New Jersey’s weather could prove problematic in Super Bowl
During this Sunday’s New York/New Jersey Super Bowl between the Denver Broncos and the Seattle Seahawks, we may well see a scene like this.
Now contrast this image with one that is much more likely, given the typical February conditions of northern New Jersey and my hometown New York City. Cold, miserable fans drive or march through at least one unappealing winter substance—snow, slush or ice. Next, these fans must stand for hours in long, outdoor security lines (it is the Super Bowl, after all) just to get the chance to sit outside for another three-and-a-half-hours to watch the game, whose participating players are probably even more miserable, given their relative lack of layers.
There are, however, obvious flaws with even the slightest chill or light precipitation of the more Rockwellian picture outlined earlier. Should watching a football game be experiential, with fans in attendance firmly believing that they affect the outcome of the game, thus feeling that there should be a form of sacrificial suffering involved in rooting a team to victory? Many Seahawks fans would attest to this theory, given their pride in the “The 12th Man” collection of raucous Seattle fans. Or should it be purely observational as fans watch from the warmth and comfort of their own homes?
Here in St. Louis, with temperatures in the teens as they’ve been this week, most can barely summon the will for a 10-minute walk to class in the cold, let alone the effort it must take to stomach five hours in the tundra. As of writing this piece, the current weather forecast for East Rutherford, N.J., according to weather.com, is a high of 44 degrees. The low in Miami, Fla., one of the more popular sites for the Super Bowl, is 70 degrees. Where would you rather watch the big game?
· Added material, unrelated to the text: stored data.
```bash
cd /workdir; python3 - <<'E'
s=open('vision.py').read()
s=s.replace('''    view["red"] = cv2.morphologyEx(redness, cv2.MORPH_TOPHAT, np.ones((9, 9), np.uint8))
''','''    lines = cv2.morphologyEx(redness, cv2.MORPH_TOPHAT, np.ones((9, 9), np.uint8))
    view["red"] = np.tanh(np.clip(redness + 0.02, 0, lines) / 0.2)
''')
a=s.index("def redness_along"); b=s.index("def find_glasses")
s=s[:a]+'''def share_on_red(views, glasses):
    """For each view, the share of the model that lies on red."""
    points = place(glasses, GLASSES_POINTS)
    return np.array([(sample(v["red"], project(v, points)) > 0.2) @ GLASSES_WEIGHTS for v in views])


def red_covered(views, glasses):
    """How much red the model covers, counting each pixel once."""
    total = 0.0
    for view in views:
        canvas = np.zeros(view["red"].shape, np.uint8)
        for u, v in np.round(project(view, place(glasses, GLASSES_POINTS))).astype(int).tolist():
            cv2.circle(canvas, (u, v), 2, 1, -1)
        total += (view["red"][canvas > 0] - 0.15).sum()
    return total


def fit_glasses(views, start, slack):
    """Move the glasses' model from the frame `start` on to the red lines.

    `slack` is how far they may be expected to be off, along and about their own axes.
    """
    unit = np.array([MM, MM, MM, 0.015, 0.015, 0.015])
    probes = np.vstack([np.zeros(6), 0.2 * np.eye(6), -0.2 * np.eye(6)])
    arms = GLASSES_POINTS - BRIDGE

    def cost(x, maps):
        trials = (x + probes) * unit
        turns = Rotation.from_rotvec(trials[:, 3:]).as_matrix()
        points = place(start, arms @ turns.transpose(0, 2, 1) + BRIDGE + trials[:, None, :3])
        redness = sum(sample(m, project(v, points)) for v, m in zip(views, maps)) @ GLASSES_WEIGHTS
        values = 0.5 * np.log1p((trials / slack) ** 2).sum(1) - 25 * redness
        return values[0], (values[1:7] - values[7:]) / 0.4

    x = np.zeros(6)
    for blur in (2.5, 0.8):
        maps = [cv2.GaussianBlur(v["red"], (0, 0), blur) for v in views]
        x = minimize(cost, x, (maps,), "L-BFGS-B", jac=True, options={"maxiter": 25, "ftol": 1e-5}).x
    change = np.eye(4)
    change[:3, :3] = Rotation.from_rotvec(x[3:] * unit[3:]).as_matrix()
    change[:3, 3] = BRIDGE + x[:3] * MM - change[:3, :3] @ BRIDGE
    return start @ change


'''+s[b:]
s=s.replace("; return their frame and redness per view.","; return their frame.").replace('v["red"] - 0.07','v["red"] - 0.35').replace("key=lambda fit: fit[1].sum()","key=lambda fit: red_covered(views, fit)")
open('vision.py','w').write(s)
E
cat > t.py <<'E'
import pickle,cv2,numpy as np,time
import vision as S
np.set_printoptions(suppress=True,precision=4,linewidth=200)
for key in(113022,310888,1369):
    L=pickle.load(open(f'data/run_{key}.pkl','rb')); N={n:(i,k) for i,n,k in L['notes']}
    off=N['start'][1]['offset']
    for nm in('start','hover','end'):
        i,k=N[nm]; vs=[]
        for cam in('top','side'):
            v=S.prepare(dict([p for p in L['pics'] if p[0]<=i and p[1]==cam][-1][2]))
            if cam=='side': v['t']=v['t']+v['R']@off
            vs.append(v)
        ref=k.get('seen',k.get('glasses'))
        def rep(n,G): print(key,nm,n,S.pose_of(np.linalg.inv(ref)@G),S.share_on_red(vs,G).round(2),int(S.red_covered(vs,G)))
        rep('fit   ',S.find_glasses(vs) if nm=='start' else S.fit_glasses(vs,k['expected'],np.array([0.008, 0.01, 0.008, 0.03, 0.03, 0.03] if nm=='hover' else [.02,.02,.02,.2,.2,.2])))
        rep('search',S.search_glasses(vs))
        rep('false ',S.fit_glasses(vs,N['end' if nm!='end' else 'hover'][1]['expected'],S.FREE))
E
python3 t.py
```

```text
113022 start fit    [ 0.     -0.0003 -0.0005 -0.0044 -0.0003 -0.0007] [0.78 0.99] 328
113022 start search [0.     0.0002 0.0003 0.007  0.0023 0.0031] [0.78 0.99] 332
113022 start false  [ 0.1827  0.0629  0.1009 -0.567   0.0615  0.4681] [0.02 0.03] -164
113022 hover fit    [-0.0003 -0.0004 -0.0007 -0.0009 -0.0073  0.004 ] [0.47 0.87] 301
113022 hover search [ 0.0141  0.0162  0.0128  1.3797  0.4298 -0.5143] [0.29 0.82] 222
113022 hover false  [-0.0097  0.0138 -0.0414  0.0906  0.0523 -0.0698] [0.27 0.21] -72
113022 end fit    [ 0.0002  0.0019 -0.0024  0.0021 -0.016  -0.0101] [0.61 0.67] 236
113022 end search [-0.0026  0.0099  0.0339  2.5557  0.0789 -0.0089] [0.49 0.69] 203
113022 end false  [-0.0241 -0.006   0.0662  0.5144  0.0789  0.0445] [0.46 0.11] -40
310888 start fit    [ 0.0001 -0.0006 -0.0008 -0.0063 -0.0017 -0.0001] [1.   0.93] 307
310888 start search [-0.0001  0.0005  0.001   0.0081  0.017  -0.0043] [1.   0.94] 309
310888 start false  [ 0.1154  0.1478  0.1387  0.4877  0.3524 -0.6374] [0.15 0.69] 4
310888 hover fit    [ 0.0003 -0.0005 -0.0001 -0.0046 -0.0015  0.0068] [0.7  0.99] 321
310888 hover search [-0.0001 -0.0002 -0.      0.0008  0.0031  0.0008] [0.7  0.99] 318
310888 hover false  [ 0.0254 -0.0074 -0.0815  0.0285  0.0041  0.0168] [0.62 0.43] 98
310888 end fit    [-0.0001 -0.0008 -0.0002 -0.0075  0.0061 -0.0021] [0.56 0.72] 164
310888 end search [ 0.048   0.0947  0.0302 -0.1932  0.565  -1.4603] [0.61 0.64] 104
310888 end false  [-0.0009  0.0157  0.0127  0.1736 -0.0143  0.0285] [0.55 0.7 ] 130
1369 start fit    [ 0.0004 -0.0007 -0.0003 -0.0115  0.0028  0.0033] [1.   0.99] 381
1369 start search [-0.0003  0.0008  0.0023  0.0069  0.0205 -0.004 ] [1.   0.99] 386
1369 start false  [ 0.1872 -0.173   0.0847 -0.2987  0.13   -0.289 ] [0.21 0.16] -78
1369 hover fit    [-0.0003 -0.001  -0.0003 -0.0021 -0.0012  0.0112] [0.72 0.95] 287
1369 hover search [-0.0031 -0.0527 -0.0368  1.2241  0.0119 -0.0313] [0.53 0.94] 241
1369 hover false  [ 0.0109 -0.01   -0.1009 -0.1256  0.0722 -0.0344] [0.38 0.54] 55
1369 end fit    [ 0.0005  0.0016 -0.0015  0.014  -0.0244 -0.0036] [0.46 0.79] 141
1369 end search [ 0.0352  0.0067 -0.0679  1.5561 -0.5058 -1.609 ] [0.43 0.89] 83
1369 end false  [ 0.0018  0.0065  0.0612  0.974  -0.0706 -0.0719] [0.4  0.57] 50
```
One last question remains: to what extent should the Super Bowl, American football’s highest point of competition and the gold standard for all other televised sporting events, be decided in conditions that could certainly affect the athletic performance of its players? How much of Peyton Manning’s football legacy should be wrapped up in his ability to throw a tight spiral through biting winds with a hand numb from the cold? If Seattle wins based on the might of its stout defense and grinding running attack, can we justify giving the team football’s highest accolades if they came under circumstances of low temperature, high wind and precipitation that all could benefit the Seahawks’ greatest strengths and possibly sap the Broncos of the efficiency of their historically great offense?
According to a FiveThirtyEight article by Harry Enten, who analyzed early February weather reports in northern New Jersey over the past 30 years, there is a 50 percent chance that one weather condition—temperature below 25 degrees, wind above 15 miles per hour, or any precipitation—will occur and affect the game. The intersection of two of these categories is smaller, at just 20 percent. And freezing, snowy and extremely windy conditions have occurred only 3 percent of the time.
Even though it is unlikely that the weather will absolutely affect the play on the field, there is still an undeniable possibility of poor conditions, and even if the temperature is a cold 35 degrees and not a frigid 25, most fans will be still be unhappy.
It might be even worse for the Super Bowl’s future if the weather is not a factor and things go smoothly on game day as this will probably prompt the NFL to consider such ice-cold outdoor locations as Philadelphia, Chicago and New England for future Super Bowls. Maybe Super Bowl LIII in 2019 will be played in a foot of snow, 35 mile-per-hour winds or subzero temperatures. I, for one, will be happy to watch from the couch, wrapped in the warmest blanket I can find.